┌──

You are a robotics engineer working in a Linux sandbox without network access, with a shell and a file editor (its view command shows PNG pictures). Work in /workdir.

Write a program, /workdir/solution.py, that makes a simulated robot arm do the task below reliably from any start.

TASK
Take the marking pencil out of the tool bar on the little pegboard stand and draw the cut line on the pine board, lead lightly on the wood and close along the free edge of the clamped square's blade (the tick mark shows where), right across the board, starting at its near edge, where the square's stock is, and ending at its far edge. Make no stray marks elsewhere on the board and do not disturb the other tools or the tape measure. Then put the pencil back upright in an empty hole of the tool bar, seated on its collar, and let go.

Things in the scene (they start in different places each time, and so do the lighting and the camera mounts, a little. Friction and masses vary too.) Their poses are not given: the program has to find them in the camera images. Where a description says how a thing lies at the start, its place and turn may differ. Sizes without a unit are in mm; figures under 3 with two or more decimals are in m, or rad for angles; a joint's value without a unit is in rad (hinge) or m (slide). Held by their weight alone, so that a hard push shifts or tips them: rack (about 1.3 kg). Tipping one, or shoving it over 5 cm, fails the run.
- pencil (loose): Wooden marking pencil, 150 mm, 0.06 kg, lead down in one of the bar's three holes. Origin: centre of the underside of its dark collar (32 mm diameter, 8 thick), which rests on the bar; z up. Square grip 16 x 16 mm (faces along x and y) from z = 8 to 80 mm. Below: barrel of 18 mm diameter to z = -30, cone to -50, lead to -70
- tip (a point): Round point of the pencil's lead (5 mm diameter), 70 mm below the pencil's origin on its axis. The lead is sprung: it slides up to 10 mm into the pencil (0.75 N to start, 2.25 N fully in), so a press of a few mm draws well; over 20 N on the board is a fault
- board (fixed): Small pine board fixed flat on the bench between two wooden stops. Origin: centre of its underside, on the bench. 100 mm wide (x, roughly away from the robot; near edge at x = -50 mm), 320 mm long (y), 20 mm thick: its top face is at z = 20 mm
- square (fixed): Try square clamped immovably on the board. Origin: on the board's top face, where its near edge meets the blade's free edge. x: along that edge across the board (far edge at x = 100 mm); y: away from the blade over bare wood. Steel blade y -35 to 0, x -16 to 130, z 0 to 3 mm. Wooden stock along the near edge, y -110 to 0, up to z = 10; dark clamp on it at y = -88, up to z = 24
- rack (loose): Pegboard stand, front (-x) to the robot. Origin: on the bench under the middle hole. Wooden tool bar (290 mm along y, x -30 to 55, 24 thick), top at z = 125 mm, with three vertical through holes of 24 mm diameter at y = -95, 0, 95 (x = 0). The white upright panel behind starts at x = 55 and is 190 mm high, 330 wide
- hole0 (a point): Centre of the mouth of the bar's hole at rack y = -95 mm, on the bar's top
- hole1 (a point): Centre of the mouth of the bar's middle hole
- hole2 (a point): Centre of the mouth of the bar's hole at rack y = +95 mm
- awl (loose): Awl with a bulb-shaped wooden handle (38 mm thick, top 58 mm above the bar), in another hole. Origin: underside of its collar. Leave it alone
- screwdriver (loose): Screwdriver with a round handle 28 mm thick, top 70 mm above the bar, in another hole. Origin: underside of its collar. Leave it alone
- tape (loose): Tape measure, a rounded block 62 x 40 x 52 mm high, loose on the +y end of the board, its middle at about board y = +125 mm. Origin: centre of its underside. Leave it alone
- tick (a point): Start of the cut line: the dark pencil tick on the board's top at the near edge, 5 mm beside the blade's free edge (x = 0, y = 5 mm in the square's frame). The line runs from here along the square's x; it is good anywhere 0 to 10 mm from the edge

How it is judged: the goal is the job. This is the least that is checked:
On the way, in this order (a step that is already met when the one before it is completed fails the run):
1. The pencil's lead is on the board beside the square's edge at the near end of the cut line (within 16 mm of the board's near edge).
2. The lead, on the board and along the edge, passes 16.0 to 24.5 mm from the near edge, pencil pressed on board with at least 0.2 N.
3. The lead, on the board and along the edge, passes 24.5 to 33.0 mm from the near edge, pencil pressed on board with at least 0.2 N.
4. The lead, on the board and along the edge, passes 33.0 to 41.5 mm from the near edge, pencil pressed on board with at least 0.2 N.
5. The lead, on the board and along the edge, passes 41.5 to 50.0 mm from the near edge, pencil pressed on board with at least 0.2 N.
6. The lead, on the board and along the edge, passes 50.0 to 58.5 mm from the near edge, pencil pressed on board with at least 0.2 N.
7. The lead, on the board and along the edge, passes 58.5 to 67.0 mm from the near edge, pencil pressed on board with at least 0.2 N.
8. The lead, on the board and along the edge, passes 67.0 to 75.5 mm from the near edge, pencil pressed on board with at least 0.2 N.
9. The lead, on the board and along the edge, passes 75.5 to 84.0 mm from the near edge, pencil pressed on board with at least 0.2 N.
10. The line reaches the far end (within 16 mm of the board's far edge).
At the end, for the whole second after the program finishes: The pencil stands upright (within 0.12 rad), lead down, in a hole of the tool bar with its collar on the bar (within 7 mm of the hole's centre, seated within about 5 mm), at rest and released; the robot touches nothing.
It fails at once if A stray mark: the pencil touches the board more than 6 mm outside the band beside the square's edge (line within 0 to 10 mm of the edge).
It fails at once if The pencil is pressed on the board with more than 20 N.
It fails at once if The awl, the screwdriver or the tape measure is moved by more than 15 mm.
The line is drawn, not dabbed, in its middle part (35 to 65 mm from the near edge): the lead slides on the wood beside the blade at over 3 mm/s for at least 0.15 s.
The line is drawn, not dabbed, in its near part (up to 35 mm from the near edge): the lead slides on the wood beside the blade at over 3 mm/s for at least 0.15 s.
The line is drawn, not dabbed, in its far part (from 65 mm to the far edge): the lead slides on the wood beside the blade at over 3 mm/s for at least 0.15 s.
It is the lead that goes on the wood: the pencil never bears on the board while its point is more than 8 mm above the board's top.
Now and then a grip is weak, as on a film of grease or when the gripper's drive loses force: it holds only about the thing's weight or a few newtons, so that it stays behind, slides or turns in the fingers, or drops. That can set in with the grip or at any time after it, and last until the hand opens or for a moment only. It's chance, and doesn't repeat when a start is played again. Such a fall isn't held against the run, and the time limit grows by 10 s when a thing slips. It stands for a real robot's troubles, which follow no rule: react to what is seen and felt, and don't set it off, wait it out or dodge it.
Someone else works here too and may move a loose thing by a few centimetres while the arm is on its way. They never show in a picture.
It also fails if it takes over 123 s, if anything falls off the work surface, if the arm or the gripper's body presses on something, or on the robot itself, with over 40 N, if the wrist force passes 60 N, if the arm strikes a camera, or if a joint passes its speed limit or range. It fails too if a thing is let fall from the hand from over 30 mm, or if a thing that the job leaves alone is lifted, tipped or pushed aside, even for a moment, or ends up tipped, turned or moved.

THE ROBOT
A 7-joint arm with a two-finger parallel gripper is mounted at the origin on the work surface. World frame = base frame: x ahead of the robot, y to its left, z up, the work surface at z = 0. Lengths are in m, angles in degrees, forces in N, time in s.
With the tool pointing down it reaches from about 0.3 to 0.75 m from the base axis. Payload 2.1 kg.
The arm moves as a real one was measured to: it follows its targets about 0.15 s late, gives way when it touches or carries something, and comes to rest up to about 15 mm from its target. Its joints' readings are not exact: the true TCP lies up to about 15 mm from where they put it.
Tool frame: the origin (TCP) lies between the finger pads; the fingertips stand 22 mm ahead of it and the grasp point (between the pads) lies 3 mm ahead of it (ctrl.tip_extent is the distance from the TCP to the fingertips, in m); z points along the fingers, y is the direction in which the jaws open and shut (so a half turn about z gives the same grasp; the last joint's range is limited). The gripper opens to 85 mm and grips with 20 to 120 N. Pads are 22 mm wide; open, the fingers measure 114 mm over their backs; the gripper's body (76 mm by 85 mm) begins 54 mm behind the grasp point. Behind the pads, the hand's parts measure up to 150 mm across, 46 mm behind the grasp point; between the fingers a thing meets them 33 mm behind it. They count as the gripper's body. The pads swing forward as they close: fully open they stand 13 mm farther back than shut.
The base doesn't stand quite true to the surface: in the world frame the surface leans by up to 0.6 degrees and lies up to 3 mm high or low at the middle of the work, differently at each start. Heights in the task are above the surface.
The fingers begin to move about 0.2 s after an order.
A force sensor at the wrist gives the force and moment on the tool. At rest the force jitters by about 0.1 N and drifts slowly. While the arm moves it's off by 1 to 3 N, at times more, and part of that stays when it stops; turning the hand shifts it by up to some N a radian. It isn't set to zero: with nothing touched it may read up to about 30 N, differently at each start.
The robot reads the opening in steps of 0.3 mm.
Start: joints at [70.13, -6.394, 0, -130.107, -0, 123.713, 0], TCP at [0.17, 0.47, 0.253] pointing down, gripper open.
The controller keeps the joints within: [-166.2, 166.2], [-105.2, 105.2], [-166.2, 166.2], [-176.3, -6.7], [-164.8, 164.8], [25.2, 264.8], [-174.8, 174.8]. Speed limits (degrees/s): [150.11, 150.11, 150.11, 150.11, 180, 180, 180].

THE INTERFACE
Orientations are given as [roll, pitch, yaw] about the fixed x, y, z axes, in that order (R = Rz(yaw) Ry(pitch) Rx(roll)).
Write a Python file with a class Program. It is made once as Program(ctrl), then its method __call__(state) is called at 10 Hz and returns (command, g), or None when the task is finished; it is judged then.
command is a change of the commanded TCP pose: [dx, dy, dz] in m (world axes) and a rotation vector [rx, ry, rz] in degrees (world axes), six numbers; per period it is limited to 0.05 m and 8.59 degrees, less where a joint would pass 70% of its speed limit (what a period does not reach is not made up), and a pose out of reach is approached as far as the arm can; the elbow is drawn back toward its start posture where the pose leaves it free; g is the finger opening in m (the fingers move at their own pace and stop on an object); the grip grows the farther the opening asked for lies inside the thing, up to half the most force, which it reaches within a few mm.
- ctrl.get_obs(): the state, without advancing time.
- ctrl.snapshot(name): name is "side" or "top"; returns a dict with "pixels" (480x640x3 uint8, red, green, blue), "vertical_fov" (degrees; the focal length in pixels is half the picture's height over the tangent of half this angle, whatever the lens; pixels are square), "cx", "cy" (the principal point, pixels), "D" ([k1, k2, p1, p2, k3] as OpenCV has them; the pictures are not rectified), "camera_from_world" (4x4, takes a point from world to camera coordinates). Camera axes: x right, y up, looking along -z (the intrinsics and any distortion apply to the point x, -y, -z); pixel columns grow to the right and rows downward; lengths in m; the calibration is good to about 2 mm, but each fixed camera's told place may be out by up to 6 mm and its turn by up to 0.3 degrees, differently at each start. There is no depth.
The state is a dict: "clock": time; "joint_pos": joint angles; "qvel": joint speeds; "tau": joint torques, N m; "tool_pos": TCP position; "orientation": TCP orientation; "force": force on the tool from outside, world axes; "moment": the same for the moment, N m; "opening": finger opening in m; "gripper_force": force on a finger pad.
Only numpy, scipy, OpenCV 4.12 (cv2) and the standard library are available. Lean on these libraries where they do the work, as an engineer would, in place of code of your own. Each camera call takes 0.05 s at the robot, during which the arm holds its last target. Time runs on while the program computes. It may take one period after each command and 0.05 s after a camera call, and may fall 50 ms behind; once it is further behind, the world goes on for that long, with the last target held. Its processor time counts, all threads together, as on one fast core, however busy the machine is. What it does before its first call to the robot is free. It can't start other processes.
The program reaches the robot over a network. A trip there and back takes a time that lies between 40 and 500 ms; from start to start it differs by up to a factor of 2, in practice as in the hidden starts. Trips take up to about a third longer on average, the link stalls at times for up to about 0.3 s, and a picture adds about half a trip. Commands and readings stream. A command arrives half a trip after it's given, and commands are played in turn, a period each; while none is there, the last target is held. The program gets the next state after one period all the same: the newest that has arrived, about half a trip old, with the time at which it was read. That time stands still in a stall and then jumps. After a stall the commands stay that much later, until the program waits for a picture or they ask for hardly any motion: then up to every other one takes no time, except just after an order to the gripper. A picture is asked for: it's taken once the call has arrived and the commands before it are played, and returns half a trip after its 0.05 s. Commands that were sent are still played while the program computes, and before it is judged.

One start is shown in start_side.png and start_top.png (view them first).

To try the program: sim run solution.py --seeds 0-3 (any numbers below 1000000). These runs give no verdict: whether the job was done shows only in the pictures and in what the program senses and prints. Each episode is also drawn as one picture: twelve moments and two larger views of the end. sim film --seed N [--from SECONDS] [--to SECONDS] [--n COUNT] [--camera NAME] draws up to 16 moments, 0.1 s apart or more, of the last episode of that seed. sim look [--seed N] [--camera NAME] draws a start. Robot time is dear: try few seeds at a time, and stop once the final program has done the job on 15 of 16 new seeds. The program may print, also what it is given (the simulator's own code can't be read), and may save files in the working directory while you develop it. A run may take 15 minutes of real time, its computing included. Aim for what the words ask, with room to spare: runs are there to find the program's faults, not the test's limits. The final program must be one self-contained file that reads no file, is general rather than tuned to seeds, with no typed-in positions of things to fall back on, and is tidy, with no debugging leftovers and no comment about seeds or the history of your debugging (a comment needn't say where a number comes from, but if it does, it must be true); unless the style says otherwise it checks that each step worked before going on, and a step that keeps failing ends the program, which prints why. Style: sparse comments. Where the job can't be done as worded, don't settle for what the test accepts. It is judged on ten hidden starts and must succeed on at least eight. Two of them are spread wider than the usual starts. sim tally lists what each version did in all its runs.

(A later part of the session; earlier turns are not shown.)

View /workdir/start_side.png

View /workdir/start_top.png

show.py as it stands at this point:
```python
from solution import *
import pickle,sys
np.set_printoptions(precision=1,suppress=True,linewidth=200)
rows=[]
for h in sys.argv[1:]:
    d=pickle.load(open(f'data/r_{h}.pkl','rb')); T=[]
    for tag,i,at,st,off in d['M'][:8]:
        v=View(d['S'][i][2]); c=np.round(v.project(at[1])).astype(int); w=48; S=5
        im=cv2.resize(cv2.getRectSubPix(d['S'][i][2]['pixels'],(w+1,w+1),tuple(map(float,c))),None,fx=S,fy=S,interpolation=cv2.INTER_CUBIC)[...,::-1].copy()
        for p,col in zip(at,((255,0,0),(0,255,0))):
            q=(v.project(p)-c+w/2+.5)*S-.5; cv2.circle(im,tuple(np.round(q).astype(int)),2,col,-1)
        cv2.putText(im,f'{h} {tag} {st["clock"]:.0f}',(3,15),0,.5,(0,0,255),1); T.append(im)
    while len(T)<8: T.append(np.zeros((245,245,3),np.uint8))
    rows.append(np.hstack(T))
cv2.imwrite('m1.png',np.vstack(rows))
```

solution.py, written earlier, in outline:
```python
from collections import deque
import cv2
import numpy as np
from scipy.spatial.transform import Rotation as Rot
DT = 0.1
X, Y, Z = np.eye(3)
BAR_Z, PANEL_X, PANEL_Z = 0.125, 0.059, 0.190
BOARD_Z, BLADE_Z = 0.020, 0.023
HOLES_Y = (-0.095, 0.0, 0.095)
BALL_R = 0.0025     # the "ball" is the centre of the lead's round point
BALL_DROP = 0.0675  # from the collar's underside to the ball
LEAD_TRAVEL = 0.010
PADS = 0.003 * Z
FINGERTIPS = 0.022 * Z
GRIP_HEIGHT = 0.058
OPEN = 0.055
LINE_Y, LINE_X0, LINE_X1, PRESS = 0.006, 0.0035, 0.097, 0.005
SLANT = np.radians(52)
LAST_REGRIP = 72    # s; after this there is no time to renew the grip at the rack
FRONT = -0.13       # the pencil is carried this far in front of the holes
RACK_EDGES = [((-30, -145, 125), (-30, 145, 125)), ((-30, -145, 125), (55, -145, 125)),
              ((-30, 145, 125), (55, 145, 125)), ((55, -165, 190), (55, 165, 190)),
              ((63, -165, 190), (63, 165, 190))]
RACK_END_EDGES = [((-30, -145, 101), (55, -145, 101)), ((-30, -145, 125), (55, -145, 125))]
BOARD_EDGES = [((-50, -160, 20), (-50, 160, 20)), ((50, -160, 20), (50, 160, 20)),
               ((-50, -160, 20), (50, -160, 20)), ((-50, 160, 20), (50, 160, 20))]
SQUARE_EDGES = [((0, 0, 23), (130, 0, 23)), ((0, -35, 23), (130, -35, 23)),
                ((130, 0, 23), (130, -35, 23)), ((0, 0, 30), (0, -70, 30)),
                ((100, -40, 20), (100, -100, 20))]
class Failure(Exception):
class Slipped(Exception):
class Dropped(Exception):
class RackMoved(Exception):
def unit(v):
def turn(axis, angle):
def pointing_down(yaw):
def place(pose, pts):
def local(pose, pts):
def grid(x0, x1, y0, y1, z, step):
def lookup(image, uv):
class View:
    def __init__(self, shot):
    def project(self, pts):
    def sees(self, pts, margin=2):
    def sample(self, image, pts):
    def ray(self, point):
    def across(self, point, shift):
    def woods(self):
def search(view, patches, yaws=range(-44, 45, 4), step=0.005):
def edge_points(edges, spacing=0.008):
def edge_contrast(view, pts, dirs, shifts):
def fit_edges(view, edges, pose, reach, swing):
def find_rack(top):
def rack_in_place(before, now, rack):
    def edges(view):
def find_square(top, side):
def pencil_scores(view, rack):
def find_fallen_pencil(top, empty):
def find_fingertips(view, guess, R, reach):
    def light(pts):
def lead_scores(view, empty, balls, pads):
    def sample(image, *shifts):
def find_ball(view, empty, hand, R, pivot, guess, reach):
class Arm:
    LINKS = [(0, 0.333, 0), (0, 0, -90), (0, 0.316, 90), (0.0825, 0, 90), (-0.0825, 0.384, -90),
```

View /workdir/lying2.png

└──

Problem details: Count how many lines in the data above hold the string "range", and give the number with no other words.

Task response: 3